VIDEO: Threat on Union was just a game
A high-tech treasure hunt spawned a four-hour bomb scare near a medical clinic in central Colorado Springs on Wednesday afternoon, briefly tangling traffic along a busy stretch of North Union Boulevard.
Police said someone planted a small geocaching capsule in a vacant field near the Summit Medical Clinic, 1605 N. Union Blvd., and stoked fears of a possible bomb threat on the day that a doctor's car was bombed in West Memphis, Ark.
Geocaching is a game in which people hide objects and then post coordinates on the Internet so that others can find them using GPS devices.
Police were told that a suspicious person had left something in the field about 12:40 p.m.
Police found a length of steel pipe with a wire sticking out that had apparently been discarded in the field, leading officers to believe that both objects were potential threats.
"They have all the makings of a pipe bomb," Colorado Springs police Cmdr.

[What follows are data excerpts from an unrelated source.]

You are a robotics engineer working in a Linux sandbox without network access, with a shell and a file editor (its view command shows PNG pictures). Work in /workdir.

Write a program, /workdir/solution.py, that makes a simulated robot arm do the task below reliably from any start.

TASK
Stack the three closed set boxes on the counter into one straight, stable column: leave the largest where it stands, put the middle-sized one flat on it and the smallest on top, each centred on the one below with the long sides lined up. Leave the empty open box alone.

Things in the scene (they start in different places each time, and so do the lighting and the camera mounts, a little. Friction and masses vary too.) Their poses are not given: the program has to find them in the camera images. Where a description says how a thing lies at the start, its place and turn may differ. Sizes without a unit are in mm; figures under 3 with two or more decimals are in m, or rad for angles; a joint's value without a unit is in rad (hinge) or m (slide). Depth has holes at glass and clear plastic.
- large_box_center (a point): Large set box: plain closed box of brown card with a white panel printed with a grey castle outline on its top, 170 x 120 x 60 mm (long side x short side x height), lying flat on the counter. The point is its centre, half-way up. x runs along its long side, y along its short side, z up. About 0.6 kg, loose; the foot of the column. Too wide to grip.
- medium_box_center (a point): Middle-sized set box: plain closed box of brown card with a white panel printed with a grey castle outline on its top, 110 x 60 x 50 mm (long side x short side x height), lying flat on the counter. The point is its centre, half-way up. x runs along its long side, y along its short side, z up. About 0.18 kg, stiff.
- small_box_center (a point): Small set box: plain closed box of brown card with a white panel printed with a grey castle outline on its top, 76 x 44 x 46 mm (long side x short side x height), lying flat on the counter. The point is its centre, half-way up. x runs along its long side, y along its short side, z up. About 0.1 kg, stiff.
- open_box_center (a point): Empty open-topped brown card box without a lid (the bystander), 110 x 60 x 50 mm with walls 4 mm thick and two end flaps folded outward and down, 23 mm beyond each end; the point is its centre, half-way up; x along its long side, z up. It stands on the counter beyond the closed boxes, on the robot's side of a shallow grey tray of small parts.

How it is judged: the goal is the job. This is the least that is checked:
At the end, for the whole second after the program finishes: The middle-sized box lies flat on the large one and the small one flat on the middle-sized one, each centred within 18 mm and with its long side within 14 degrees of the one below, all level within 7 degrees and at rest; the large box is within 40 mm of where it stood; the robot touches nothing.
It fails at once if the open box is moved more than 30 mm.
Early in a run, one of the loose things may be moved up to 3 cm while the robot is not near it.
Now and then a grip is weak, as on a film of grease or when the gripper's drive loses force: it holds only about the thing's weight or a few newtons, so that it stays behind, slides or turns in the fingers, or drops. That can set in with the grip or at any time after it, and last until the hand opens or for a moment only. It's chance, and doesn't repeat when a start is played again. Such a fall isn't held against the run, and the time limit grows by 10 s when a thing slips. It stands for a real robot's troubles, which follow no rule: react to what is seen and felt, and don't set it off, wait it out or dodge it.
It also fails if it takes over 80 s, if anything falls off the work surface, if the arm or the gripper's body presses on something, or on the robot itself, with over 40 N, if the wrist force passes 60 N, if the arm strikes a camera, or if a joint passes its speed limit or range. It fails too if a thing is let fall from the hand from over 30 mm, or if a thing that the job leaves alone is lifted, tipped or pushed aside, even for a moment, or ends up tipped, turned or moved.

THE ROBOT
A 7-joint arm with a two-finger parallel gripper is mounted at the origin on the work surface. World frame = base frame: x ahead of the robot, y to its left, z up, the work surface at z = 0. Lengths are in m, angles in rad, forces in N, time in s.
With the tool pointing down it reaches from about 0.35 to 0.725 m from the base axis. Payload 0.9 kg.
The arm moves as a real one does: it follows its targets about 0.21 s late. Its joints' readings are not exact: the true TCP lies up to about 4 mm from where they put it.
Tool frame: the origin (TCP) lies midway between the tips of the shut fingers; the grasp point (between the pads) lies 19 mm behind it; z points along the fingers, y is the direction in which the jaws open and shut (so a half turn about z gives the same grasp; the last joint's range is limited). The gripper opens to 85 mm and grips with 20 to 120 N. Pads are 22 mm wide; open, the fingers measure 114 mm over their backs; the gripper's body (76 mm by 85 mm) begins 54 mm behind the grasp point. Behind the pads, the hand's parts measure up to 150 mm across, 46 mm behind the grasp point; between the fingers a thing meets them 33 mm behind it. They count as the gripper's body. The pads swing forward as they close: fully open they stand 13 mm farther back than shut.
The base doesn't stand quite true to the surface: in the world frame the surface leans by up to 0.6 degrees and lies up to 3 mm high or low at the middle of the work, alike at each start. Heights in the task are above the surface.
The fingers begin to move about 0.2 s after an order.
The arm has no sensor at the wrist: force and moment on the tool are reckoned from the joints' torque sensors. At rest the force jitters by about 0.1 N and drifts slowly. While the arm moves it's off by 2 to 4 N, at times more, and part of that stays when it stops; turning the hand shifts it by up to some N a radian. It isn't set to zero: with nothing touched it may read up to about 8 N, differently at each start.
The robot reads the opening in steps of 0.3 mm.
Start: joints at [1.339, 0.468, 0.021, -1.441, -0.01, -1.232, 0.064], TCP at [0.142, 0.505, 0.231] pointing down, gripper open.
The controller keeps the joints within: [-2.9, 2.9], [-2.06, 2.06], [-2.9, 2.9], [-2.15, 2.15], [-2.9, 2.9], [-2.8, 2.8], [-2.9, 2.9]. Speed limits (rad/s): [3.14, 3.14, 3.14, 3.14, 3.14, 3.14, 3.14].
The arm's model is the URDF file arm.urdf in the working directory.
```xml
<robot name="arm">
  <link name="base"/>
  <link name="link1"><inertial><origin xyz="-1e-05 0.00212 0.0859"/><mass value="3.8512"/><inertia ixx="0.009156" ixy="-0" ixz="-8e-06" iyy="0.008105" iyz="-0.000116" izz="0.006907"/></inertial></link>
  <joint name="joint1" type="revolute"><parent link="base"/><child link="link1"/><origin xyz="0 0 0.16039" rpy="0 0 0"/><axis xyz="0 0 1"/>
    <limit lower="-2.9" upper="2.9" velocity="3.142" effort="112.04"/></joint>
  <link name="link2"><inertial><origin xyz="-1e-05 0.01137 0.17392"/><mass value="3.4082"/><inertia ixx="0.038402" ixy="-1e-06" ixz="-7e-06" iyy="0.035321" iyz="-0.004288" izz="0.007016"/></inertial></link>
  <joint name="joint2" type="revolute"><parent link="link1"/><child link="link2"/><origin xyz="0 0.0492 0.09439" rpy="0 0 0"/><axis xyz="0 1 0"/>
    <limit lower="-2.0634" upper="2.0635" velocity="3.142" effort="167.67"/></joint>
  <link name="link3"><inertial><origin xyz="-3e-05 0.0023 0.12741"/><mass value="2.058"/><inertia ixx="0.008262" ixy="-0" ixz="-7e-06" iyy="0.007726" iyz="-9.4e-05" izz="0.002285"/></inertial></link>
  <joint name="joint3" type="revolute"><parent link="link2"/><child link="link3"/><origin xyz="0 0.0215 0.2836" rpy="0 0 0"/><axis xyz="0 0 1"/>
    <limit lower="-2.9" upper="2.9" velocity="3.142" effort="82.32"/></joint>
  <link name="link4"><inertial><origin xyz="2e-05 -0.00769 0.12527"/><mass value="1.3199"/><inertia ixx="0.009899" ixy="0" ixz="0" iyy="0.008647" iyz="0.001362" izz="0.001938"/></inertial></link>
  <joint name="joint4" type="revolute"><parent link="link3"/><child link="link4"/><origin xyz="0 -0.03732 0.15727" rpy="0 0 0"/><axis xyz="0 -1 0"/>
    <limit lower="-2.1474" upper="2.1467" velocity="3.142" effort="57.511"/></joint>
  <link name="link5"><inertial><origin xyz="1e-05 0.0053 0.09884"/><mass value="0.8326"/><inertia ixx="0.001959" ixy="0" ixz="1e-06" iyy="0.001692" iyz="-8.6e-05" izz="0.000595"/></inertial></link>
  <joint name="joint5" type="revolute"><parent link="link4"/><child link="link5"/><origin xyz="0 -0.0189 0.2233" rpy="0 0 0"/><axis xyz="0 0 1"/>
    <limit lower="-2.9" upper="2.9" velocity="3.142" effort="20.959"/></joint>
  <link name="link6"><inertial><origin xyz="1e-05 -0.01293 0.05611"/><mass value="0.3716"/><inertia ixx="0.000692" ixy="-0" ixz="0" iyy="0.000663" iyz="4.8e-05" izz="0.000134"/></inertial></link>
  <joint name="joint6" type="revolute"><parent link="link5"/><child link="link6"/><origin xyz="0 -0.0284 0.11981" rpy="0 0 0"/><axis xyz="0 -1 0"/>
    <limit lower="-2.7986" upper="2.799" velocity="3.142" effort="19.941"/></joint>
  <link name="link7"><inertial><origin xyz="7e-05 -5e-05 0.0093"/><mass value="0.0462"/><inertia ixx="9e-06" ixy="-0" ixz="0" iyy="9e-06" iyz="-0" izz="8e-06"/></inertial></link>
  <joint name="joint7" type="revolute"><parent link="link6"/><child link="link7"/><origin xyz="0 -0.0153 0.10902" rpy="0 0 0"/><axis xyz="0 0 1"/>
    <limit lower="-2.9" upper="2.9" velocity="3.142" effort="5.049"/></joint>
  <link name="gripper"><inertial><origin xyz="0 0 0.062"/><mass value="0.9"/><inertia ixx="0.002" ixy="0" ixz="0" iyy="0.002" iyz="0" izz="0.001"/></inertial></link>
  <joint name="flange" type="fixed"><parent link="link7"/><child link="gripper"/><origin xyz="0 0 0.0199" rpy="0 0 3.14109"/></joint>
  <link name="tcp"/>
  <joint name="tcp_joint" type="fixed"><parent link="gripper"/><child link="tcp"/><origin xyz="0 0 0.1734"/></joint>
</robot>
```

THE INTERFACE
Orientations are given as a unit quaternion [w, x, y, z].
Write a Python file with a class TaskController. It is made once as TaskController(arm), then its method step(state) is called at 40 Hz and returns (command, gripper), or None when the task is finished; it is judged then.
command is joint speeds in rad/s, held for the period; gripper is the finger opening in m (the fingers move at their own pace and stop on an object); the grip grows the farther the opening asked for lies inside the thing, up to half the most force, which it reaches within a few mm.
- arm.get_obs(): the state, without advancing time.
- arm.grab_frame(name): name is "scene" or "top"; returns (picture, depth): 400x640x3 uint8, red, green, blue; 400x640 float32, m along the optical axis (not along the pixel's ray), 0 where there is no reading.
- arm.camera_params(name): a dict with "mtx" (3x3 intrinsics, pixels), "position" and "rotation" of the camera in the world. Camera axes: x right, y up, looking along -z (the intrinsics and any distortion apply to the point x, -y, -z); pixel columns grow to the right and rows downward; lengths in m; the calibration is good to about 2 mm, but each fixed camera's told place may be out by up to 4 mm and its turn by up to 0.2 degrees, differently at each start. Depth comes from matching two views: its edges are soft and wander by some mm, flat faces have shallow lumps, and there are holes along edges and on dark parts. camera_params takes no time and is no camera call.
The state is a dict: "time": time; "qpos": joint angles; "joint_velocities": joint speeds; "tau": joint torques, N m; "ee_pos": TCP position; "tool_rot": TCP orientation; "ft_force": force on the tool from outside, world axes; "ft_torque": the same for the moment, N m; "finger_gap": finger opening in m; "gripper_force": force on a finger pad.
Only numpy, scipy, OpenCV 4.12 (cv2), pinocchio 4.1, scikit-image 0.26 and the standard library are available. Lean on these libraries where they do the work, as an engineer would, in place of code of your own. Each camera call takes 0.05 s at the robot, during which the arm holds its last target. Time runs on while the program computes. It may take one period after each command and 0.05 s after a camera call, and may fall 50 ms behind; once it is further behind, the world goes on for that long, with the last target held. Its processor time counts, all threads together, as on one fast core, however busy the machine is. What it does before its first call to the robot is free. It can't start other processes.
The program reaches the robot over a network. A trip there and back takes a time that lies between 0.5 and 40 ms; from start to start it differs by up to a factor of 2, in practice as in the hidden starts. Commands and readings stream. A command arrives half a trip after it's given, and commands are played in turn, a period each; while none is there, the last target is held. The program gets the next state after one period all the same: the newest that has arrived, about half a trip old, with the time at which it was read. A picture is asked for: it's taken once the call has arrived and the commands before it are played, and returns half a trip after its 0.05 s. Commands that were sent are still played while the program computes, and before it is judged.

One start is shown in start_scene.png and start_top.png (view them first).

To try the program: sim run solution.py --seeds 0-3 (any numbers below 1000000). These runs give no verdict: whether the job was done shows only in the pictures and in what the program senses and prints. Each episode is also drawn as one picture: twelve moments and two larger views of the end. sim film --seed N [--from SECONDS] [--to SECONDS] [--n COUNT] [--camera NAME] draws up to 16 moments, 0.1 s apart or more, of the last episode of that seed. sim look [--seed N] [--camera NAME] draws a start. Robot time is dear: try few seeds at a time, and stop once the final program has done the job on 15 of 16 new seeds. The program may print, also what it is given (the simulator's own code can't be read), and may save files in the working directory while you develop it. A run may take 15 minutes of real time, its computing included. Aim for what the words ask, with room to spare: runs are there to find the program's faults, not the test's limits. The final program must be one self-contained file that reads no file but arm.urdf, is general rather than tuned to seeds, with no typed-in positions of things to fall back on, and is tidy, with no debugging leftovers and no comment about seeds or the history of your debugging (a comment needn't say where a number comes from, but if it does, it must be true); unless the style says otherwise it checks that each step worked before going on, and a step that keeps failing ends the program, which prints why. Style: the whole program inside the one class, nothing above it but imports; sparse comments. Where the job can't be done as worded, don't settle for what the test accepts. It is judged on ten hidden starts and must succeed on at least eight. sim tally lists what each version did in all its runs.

Rod Walker said earlier in the day. Walker leads the police bomb squad and said investigators used a robot equipped with a camera to examine the objects.
The Galileo School of Math and Science, 1600 N. Union Blvd., was on lockdown during the scare, and portions of Mt. Everett and Mt. Vernon streets were evacuated. Union was closed to traffic while police blew up the suspected bomb.
Afterward, they determined that the pipe was never a threat and that the second object was an empty Chapstick tube containing a "log book" for geocaching players to sign upon discovering it.
Geocaching is usually played in parks or in isolated forests in the mountains, police said.
It's not unheard of for urban games to lead to scares like the one on Wednesday.
"The bomb squad has probably had a dozen of these calls in the last two or three years," said officer Steve Pugsley, a bomb squad technician.
Police had not found the person responsible for depositing the capsule, but they were unlikely to pursue charges if they did, Pugsley said.
"There's nothing wrong with playing a game," he said.